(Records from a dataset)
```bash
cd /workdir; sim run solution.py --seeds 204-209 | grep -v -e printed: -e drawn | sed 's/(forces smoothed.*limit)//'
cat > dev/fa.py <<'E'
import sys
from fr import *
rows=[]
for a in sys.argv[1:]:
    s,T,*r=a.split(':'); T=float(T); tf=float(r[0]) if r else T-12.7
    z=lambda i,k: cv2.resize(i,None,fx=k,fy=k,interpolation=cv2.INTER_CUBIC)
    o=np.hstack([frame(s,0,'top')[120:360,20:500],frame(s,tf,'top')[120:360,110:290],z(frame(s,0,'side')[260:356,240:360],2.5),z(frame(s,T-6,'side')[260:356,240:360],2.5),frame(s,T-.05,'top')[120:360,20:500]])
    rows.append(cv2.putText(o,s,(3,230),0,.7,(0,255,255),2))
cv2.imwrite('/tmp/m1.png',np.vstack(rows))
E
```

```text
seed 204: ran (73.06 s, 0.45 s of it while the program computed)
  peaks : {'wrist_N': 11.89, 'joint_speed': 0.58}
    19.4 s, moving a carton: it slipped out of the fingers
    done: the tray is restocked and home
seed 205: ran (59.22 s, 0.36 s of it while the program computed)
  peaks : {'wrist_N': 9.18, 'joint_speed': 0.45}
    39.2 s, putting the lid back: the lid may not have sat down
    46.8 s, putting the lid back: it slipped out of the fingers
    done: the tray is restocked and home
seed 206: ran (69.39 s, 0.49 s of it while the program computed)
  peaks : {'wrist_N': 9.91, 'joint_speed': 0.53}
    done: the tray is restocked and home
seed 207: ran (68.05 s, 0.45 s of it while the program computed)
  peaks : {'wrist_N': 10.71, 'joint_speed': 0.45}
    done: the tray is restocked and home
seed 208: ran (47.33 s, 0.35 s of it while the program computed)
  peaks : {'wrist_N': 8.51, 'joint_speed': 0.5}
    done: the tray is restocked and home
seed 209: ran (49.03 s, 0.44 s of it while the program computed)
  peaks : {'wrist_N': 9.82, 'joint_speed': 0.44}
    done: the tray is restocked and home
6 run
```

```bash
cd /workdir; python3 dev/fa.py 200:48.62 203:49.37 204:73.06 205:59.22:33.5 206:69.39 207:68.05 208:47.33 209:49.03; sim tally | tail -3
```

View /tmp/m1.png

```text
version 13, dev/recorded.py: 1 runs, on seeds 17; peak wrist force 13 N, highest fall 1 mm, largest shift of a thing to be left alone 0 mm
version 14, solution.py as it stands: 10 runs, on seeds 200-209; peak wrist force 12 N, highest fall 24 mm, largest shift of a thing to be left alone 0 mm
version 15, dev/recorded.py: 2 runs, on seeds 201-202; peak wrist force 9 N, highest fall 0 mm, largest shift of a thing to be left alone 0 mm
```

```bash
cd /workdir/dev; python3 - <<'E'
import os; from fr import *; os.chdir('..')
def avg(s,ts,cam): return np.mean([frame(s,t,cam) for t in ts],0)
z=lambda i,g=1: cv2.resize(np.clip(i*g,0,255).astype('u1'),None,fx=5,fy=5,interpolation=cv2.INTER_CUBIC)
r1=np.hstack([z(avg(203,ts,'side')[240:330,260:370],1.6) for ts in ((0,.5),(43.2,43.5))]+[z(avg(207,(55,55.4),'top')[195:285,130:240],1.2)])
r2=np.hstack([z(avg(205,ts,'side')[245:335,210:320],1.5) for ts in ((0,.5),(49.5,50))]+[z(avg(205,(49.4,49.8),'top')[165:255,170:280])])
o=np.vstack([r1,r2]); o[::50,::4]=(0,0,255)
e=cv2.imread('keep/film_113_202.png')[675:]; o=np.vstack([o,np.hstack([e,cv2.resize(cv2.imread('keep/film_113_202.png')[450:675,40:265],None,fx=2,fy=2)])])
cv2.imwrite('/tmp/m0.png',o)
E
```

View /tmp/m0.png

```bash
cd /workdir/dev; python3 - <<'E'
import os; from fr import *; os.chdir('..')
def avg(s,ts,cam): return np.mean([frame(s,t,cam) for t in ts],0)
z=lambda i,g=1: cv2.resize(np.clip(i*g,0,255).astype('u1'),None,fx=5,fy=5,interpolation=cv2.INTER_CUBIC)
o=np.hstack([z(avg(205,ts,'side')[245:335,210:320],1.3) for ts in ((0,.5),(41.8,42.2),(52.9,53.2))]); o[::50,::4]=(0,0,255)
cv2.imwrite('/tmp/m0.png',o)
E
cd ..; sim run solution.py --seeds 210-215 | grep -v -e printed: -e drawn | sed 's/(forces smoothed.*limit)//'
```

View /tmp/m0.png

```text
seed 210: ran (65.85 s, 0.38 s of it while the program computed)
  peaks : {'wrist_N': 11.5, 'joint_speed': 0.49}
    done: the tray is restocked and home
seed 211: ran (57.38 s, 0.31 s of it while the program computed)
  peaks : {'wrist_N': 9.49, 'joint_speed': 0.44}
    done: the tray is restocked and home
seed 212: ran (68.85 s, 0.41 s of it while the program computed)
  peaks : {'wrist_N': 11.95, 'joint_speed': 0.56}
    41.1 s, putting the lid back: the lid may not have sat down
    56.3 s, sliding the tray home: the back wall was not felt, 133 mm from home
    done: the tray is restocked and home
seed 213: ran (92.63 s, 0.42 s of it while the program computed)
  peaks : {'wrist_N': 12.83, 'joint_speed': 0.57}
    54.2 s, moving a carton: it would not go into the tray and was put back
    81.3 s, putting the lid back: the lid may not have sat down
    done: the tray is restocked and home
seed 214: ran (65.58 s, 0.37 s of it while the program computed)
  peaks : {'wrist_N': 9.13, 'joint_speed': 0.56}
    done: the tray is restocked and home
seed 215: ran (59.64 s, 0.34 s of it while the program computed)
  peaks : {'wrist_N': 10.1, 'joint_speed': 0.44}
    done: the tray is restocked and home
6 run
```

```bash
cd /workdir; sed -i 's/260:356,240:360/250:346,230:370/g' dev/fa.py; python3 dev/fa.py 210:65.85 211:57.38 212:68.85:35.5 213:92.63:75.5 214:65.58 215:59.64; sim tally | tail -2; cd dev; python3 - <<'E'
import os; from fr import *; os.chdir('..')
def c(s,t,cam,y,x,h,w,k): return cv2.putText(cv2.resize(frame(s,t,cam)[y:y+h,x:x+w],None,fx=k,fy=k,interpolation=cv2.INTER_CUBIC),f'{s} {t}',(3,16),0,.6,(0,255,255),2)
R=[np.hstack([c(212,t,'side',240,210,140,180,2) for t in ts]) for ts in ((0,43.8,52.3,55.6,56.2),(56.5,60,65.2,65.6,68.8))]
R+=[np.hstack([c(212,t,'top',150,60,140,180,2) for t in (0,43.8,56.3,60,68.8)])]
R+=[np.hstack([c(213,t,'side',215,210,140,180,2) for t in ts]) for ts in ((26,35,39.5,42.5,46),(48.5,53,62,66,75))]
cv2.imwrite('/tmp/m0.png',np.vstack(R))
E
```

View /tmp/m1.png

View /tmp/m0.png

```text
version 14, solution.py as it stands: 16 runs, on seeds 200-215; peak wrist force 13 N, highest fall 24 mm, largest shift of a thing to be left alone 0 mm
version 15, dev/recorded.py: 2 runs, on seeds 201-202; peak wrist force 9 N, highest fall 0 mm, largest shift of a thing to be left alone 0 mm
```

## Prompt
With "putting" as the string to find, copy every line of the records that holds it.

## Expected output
    39.2 s, putting the lid back: the lid may not have sat down
    46.8 s, putting the lid back: it slipped out of the fingers
    41.1 s, putting the lid back: the lid may not have sat down
    81.3 s, putting the lid back: the lid may not have sat down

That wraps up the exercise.